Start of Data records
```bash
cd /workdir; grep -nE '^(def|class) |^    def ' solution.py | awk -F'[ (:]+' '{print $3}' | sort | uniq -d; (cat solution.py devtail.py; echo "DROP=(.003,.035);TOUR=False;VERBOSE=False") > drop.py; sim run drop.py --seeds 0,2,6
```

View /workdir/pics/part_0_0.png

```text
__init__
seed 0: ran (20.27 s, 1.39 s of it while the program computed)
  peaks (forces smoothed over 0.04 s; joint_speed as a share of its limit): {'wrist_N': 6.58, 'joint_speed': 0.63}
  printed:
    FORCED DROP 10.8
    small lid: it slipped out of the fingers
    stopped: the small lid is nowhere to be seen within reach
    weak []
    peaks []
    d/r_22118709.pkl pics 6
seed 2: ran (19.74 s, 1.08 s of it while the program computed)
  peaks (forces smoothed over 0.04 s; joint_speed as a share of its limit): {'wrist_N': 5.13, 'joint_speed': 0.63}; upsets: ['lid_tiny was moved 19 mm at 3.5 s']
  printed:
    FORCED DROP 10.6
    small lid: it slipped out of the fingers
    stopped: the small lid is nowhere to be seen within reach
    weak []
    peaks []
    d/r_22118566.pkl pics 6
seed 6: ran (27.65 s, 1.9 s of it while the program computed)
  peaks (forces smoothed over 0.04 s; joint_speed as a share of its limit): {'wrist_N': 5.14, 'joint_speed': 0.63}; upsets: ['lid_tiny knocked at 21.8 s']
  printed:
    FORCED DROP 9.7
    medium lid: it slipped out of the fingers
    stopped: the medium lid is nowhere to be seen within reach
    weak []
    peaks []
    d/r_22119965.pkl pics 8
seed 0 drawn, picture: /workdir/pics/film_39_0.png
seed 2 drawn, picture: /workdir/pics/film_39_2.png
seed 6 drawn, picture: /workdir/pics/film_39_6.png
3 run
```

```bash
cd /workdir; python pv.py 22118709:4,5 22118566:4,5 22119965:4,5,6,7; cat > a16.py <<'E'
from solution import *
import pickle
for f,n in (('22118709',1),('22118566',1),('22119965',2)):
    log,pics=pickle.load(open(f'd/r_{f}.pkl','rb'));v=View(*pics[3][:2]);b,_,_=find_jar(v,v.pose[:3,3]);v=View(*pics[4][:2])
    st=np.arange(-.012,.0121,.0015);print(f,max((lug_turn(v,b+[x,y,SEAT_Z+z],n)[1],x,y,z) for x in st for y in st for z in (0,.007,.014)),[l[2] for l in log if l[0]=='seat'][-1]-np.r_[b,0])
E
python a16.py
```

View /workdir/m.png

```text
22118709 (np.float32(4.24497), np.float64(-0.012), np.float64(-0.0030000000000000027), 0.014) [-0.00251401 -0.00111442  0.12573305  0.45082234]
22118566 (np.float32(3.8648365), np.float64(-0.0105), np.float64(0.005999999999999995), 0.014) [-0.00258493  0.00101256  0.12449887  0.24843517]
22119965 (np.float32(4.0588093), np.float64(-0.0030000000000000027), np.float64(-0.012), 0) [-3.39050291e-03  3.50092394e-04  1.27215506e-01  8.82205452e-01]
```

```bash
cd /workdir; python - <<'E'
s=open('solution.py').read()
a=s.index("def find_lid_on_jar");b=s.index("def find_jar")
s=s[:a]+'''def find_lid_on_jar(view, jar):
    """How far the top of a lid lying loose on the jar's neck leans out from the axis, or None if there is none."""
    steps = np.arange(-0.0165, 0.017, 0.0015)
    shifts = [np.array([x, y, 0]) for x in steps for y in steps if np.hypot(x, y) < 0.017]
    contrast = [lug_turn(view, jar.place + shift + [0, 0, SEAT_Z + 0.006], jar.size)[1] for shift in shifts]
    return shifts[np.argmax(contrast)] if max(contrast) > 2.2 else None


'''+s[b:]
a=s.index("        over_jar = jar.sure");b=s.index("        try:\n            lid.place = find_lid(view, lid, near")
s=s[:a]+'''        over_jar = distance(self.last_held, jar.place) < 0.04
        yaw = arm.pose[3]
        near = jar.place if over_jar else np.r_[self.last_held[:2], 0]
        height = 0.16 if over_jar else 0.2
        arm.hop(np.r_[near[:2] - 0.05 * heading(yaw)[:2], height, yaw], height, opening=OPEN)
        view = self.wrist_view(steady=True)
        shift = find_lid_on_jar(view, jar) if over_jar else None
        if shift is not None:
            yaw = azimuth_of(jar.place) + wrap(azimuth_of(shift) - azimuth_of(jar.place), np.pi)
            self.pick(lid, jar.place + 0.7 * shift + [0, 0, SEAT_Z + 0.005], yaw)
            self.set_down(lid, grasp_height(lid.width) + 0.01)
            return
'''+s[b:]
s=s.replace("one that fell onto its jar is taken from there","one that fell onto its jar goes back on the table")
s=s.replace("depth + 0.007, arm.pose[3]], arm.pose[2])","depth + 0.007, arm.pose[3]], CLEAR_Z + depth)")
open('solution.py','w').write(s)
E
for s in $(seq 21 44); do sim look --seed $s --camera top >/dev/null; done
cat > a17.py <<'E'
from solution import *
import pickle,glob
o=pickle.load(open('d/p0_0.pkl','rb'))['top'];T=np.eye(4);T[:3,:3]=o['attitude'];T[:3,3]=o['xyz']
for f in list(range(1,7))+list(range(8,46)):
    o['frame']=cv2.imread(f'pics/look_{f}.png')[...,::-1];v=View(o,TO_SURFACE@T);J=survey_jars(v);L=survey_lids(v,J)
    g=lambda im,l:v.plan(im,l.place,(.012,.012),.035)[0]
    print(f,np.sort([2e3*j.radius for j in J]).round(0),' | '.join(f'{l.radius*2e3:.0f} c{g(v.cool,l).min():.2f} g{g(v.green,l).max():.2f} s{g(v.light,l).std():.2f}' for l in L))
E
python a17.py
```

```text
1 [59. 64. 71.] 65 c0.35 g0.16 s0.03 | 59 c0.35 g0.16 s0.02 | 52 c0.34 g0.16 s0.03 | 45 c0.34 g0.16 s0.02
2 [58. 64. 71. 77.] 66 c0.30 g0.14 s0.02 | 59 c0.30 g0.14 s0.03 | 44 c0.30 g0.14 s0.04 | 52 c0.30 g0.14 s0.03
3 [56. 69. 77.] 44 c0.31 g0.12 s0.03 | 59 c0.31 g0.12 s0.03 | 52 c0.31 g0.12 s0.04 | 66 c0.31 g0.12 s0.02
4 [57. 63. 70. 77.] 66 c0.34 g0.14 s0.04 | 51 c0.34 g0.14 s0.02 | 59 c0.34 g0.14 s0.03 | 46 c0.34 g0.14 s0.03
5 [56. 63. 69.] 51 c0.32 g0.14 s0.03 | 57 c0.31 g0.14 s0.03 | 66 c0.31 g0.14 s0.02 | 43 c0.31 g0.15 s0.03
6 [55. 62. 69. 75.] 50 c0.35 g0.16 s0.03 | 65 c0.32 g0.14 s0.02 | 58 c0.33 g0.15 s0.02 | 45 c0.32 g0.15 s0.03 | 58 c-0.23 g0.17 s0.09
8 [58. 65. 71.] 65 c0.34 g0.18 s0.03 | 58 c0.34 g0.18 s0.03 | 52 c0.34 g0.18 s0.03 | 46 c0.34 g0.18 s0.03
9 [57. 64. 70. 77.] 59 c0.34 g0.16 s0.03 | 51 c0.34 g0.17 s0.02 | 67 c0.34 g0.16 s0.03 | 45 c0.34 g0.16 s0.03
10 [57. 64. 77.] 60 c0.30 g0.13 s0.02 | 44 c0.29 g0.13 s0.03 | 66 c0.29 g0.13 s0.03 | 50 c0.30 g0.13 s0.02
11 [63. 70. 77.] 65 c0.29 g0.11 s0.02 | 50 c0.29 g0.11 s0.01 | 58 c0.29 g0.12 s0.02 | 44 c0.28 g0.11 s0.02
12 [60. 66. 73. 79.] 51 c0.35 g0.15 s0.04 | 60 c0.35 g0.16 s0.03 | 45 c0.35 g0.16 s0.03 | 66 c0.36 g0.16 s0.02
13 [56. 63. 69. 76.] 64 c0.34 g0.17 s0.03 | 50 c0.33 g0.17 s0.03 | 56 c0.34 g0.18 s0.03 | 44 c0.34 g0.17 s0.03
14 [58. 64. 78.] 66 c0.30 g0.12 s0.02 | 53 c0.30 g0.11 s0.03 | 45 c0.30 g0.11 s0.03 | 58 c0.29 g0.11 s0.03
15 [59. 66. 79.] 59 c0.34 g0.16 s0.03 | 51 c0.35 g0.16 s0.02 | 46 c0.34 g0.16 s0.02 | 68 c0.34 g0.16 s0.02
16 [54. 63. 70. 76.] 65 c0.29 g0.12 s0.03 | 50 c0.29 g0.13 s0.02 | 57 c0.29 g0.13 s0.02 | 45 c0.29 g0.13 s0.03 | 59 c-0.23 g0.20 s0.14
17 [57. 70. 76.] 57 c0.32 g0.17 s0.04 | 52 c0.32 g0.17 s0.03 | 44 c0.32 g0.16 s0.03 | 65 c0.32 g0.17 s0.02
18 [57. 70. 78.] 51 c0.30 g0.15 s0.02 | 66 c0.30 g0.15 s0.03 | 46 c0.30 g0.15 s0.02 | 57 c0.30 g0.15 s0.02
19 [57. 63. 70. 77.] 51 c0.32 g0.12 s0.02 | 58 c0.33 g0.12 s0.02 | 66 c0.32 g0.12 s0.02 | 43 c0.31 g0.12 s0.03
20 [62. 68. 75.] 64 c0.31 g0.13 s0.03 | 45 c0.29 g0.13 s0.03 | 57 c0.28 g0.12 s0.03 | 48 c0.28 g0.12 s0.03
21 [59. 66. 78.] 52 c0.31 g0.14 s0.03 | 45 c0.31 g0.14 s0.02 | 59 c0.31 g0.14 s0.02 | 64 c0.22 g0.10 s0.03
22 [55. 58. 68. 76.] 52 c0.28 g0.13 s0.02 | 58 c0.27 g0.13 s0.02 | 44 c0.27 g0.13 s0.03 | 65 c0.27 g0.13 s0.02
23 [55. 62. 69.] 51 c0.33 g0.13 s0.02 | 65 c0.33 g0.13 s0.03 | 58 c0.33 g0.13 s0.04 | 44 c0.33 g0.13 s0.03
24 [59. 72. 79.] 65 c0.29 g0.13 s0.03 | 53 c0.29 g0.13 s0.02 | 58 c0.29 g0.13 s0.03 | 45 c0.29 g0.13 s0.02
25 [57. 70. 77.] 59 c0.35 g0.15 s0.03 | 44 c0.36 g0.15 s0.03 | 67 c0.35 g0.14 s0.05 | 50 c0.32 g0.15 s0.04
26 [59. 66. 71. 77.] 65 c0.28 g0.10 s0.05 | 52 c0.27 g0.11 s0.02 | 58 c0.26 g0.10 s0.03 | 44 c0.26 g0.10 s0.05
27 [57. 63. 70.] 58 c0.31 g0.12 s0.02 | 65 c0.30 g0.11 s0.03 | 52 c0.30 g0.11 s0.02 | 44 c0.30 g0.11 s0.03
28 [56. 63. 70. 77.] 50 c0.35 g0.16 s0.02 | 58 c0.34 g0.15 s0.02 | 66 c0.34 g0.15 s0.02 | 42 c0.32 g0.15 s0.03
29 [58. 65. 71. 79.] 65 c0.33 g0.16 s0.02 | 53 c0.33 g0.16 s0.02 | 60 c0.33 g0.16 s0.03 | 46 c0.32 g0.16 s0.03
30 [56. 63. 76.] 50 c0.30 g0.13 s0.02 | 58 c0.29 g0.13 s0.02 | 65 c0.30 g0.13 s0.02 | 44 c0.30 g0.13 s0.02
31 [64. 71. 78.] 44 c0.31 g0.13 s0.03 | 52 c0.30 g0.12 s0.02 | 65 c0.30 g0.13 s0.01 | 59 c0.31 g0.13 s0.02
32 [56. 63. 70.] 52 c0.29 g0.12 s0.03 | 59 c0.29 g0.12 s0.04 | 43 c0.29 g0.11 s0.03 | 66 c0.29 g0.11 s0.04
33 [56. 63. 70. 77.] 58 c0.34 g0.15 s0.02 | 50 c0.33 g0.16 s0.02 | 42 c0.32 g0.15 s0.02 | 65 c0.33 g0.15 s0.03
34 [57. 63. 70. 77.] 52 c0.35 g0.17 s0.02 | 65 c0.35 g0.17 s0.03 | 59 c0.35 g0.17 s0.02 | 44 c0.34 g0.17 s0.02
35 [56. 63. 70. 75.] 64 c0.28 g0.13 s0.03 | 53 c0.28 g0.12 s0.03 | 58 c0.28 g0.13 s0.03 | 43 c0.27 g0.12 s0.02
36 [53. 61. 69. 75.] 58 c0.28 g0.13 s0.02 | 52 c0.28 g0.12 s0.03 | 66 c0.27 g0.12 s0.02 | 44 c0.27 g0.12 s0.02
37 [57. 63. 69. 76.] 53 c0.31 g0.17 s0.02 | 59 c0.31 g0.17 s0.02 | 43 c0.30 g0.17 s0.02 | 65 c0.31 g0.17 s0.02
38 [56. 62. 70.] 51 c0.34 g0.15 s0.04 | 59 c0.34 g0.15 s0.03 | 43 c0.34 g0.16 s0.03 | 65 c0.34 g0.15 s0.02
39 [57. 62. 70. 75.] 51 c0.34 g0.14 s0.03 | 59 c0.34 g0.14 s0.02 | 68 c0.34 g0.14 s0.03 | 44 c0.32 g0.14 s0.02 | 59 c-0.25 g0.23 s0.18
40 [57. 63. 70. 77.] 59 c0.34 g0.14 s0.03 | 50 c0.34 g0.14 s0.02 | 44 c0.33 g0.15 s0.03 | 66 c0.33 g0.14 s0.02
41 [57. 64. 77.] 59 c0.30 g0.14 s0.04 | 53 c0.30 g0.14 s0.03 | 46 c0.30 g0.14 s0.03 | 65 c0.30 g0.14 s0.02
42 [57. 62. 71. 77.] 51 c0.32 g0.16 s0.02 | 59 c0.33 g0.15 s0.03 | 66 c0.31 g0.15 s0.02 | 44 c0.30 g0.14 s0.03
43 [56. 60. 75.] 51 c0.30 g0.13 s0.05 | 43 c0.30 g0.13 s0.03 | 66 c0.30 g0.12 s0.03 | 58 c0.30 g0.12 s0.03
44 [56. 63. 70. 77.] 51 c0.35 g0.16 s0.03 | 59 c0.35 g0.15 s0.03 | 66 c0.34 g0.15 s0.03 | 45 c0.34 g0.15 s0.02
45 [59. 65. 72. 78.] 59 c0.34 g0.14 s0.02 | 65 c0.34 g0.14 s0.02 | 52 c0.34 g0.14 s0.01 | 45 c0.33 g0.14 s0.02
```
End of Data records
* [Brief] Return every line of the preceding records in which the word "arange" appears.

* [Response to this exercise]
    st=np.arange(-.012,.0121,.0015);print(f,max((lug_turn(v,b+[x,y,SEAT_Z+z],n)[1],x,y,z) for x in st for y in st for z in (0,.007,.014)),[l[2] for l in log if l[0]=='seat'][-1]-np.r_[b,0])
    steps = np.arange(-0.0165, 0.017, 0.0015)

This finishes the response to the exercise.